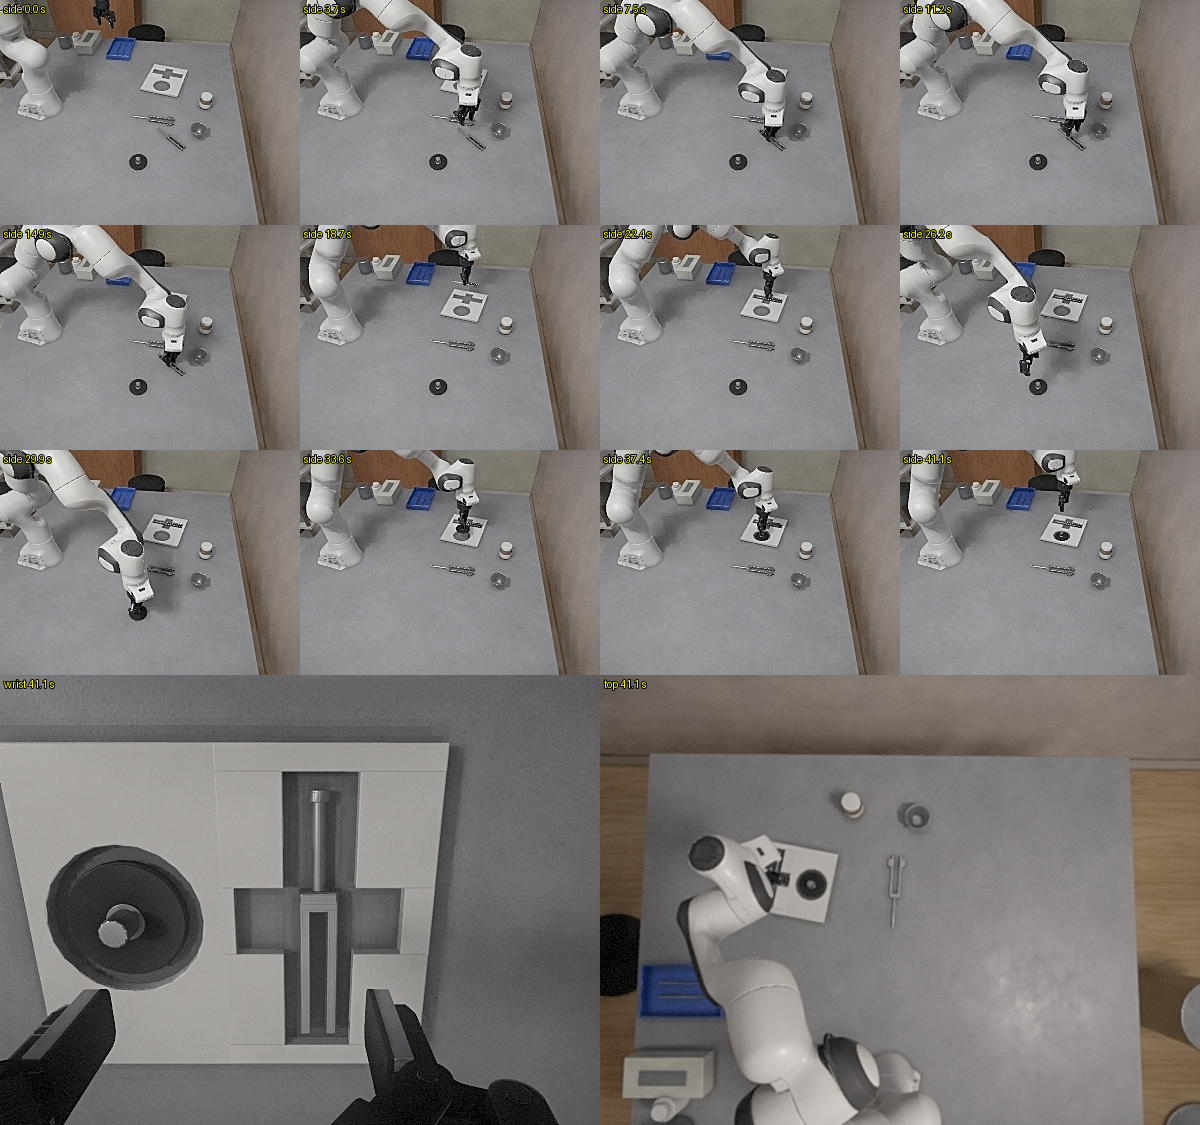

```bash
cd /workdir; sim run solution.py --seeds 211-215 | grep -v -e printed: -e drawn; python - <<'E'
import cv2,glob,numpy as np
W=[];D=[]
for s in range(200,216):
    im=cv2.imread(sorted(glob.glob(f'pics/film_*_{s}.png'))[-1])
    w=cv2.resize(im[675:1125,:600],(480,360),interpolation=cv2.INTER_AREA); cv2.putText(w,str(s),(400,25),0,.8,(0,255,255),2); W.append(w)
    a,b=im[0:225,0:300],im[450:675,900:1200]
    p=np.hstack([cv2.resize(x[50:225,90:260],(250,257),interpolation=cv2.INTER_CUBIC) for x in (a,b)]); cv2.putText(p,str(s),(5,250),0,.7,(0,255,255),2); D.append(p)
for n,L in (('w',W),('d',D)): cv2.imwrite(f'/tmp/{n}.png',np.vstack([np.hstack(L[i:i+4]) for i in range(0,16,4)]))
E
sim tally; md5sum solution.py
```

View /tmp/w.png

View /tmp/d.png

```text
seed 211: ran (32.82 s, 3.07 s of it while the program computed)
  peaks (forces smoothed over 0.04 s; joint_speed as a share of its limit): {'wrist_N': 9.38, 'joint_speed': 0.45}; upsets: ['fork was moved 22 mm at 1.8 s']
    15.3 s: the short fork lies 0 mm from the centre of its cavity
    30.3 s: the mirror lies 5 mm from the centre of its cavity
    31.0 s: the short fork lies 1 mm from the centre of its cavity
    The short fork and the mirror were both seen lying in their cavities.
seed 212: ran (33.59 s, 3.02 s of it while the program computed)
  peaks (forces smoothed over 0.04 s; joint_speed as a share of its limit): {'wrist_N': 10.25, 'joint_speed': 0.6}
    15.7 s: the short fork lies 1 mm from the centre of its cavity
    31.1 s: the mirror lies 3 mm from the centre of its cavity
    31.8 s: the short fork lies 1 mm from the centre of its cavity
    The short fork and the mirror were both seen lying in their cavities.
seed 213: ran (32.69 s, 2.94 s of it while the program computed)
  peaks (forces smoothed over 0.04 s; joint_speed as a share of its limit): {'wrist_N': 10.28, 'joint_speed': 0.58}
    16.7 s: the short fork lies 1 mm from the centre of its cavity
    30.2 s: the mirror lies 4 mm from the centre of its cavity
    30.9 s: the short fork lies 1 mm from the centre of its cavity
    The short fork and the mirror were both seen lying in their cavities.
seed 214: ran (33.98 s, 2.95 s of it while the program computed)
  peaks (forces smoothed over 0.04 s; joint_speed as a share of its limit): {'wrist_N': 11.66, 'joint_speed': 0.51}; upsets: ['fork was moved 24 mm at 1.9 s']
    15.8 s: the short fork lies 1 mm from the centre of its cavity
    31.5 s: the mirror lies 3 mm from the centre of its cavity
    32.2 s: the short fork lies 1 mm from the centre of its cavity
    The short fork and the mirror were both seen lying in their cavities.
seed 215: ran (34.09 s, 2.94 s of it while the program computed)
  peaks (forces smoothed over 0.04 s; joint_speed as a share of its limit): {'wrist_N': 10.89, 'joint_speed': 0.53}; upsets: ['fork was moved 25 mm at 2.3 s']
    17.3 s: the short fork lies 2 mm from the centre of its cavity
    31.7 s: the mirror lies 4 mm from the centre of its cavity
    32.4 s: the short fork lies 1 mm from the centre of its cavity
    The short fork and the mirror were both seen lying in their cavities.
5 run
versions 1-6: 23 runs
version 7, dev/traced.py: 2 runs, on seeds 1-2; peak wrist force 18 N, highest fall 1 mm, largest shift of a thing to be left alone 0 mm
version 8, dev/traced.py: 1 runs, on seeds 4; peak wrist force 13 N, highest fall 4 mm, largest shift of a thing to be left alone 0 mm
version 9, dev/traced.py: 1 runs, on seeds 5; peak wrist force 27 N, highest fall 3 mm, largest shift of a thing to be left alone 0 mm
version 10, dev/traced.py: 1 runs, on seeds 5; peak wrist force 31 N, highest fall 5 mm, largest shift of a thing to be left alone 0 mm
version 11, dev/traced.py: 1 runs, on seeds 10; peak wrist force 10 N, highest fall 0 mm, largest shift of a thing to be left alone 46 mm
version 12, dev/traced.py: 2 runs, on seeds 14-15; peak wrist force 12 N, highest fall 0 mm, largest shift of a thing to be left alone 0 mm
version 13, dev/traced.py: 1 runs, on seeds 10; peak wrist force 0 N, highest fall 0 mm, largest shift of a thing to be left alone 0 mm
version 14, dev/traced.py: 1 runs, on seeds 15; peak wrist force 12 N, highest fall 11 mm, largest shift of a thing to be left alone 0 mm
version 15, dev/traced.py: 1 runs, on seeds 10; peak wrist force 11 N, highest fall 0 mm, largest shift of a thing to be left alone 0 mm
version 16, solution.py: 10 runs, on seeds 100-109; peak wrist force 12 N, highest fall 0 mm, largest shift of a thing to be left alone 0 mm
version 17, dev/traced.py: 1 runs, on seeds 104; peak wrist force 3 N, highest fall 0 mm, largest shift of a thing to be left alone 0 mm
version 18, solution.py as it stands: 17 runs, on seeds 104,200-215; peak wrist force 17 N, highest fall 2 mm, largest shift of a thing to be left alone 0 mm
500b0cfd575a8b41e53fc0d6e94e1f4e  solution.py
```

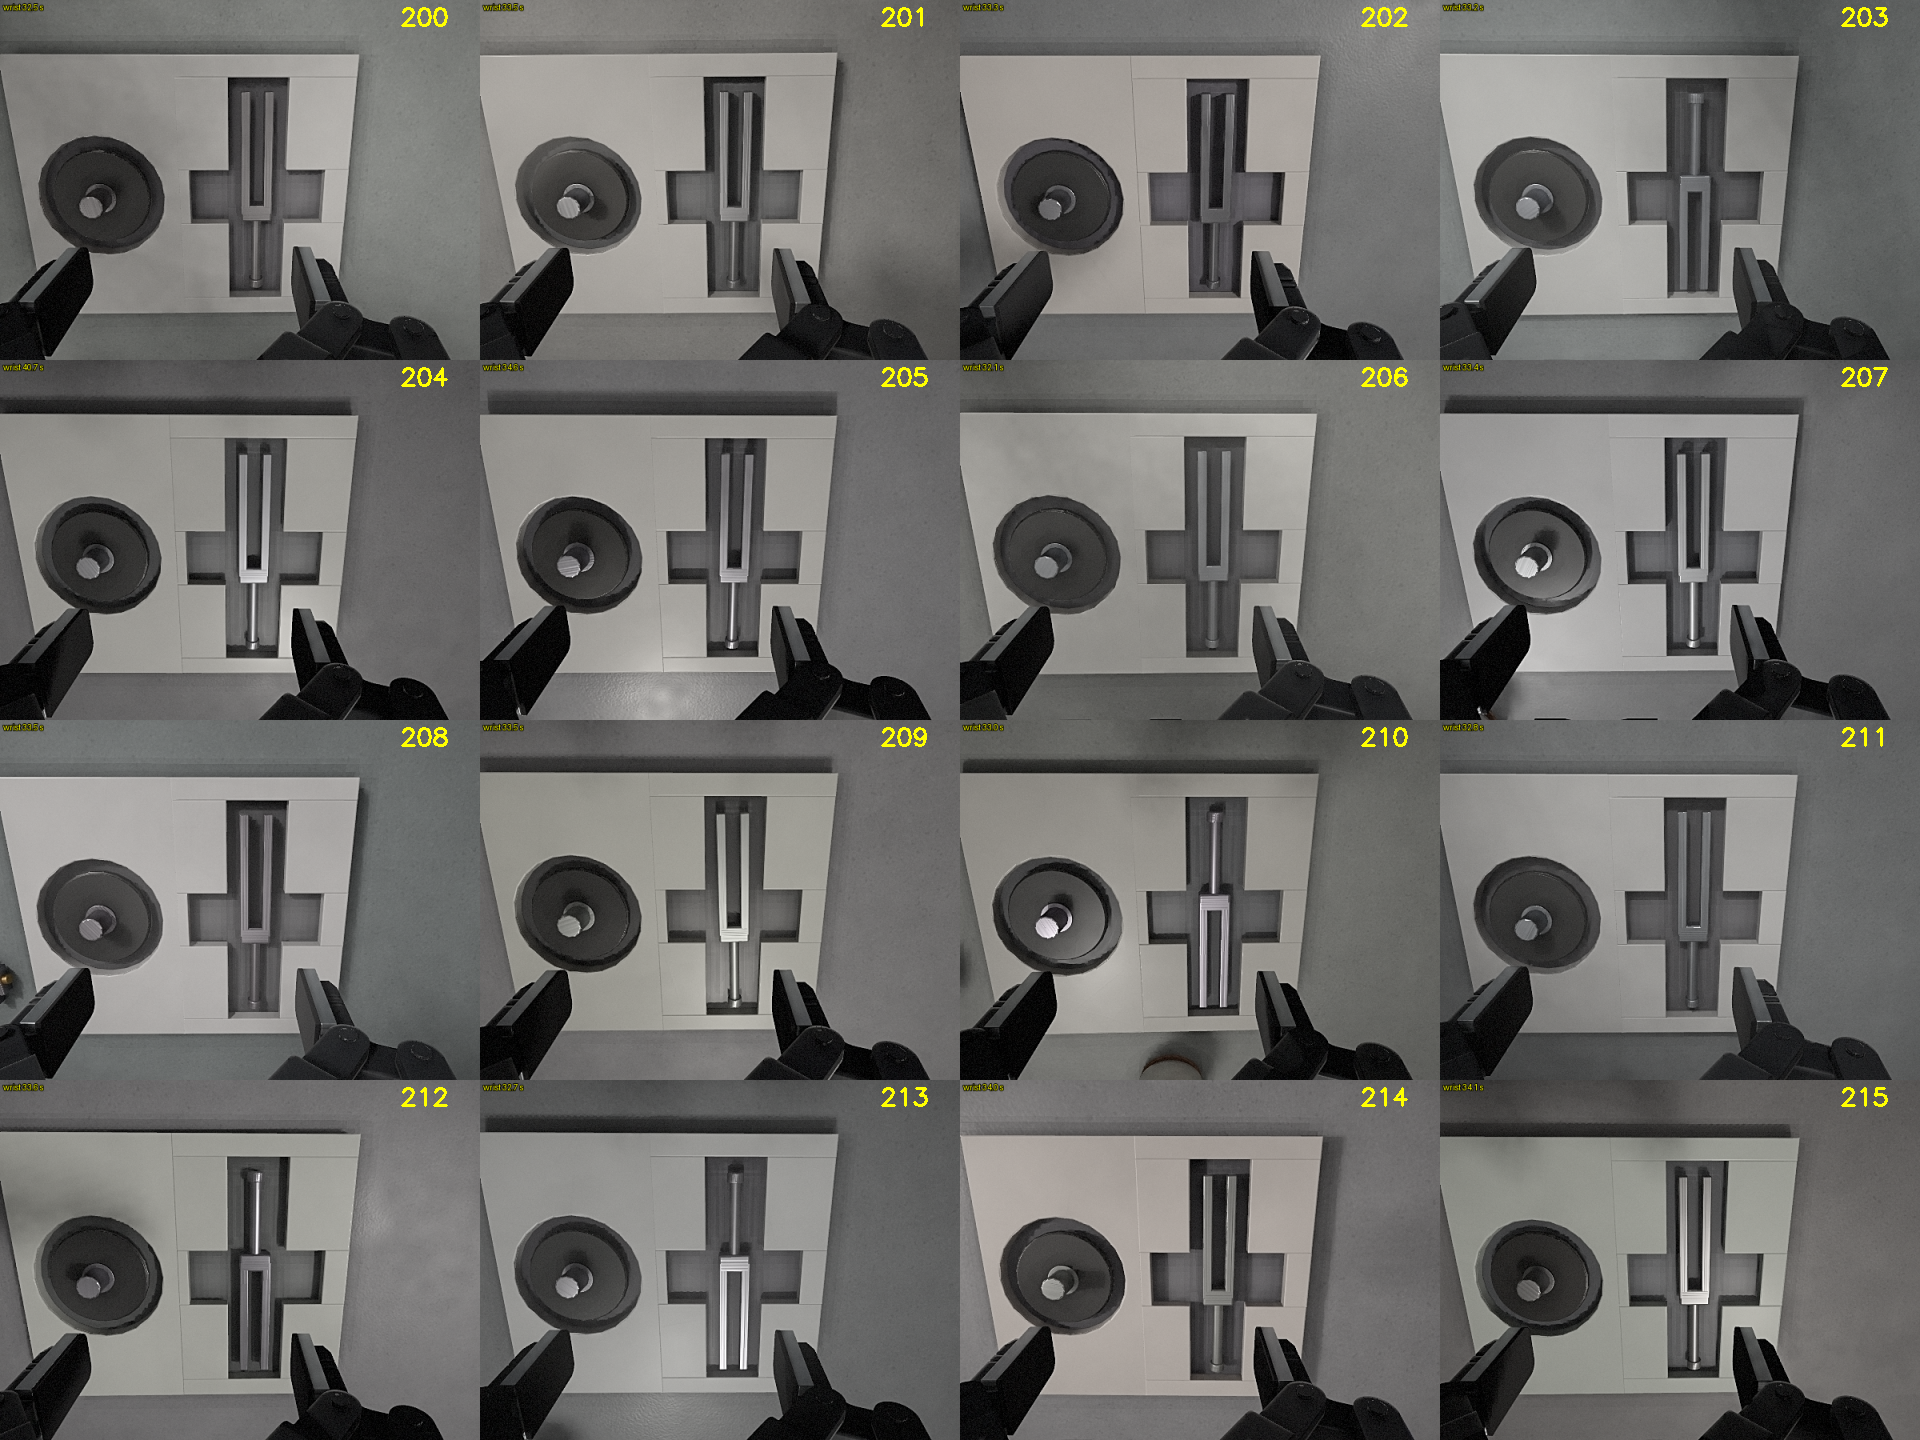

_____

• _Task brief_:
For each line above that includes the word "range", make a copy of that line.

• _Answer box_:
for s in range(200,216):
for n,L in (('w',W),('d',D)): cv2.imwrite(f'/tmp/{n}.png',np.vstack([np.hstack(L[i:i+4]) for i in range(0,16,4)]))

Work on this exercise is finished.